そう思った時、テラの太い腕が俺の頭に向かって来た。振り向きながら体を捻って俺を殴ろうと狙って来る。
俺は上体を逸らしてそれを避けた。そのままの勢いで両手を地面に付いてバク転して、後方に大きく飛ぶ。飛び降りた先で顔を上げてテラを視界に収める。テラは、もう俺のすぐ目の前まで迫っていた。再び迫り来る手は、首を掴もうとしていた先程とは違って硬く握られている。
殴りに来ている。そう思って、俺はその拳を右手で受け止めた。強い力だ。でも大丈夫、止められる。
止めてそのまま右に受け流して、そして体制を低く、一旦しゃがんでから膝をバネにしてテラの腹に頭突きを喰らわす。
重・・・。
怯みそうになるものの、そのまま根性で突き上げた。
「ぅおりゃー!」
「・・・っ!」
テラは息を飲んで背後に下がりタタラを踏んだ。
効いてる。
トールでさえも相手にならず、一瞬で弾き飛ばされて気絶させられた相手と渡り合えている自分に少し驚く。
『過去を引き寄せた代償として、今から引き寄せた過去と相応しいだけの未来を引き寄せる。それで何とかしろ』
さっき鳥が言った、引き寄せた『未来』がこれなのか、と思う。そうだとしたならば、俺は何年かしたら、こんなに強くなるのだろうか。
思わず口元が緩んだ。
俺、強くなるんだ・・・。
瞬間、首の後ろにヒヤリとした感覚が走る。咄嗟に地面に這いつくばった。体制を持ち直したテラの手刀が襲って来ていたのだ。地面スレスレまで体制を落とした俺は、そのまま左に転がってテラが踏みつけようとした足を躱す。躱した先で素早く起き上がると、今度は気を抜かずにテラの動きを見定める。
向かって来るテラを躱して背後に回り込むんだ。そしてあの棘を抜く。そうしたらテラの活性化が解けるかも知れない。
そう思って身構える。テラが動いた。
テラの動きは真っ直ぐだ。目的である俺に向かって、何の迷いもなく一直線に向かって来る。

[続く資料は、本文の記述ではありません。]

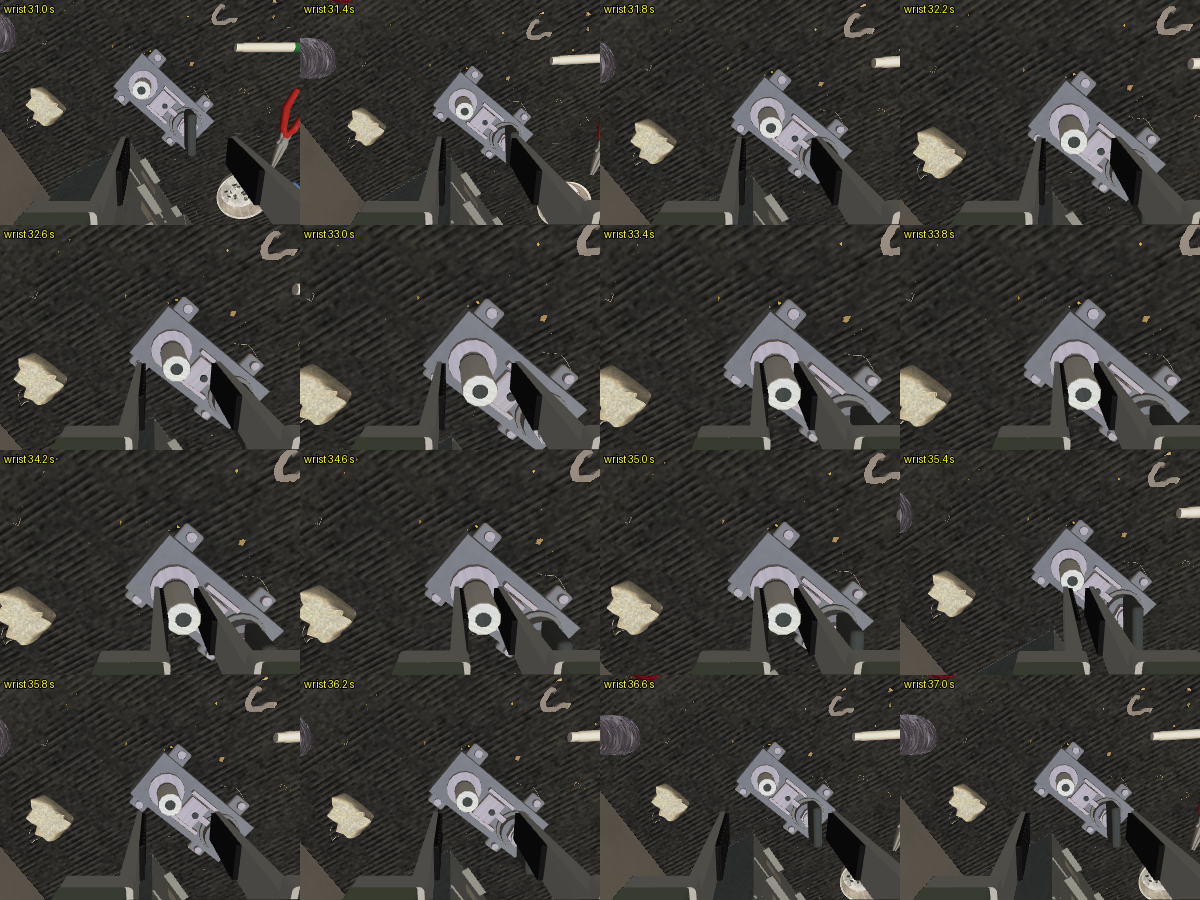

それが活性化の所為なのか、或いは本来の性質なのかは分からない。良く言えば素直、悪く言えばイノシシ。
来い。
俺は油断無く構えた。テラの目を真っ直ぐに見て。
が、それが良く無かった。
テラの髪がうねる。波打って先端だけが揃って俺に向く。
「!」
メデューサ。ギリシャ神話に出て来るバケモノ。その目を見た者は石になってしまうという有名な話。
テラの目で過去を見て知っていた筈なのに、すっかりと忘れていた自分に呆れる。
テラは、目が合った相手を石に変える事が出来るんだ。射程範囲がどのくらいかは分からないけど、目を見るのは危険だ。
俺はすかさず回れ右をして、テラから距離を取ろうと走り出した。走ってデカい岩を見付けると、その裏側に隠れる様に逃げ込む。
落ち着け、落ち着け俺。
メデューサは、英雄ペルセウスによって倒される。ペルセウスは青銅の盾に写したメデューサの姿を見ながら、その首を切り落とすのだ。
何か、写すもの写すもの・・・。
辺りを見回すが、コレといった物は見つからない。俺は自分のズボンのポケットやら懐やらを探ってみた。制服の上着の内ポケットの中に手を突っ込んだ時に感じた硬い感触。
・・・コレ、使えんのかな・・・?
一瞬固まる。
岩の向こうにテラの気配を感じた。
迷ってる暇は無い。
俺は、ソレを取り出すと両手で持ち覗き込んだ。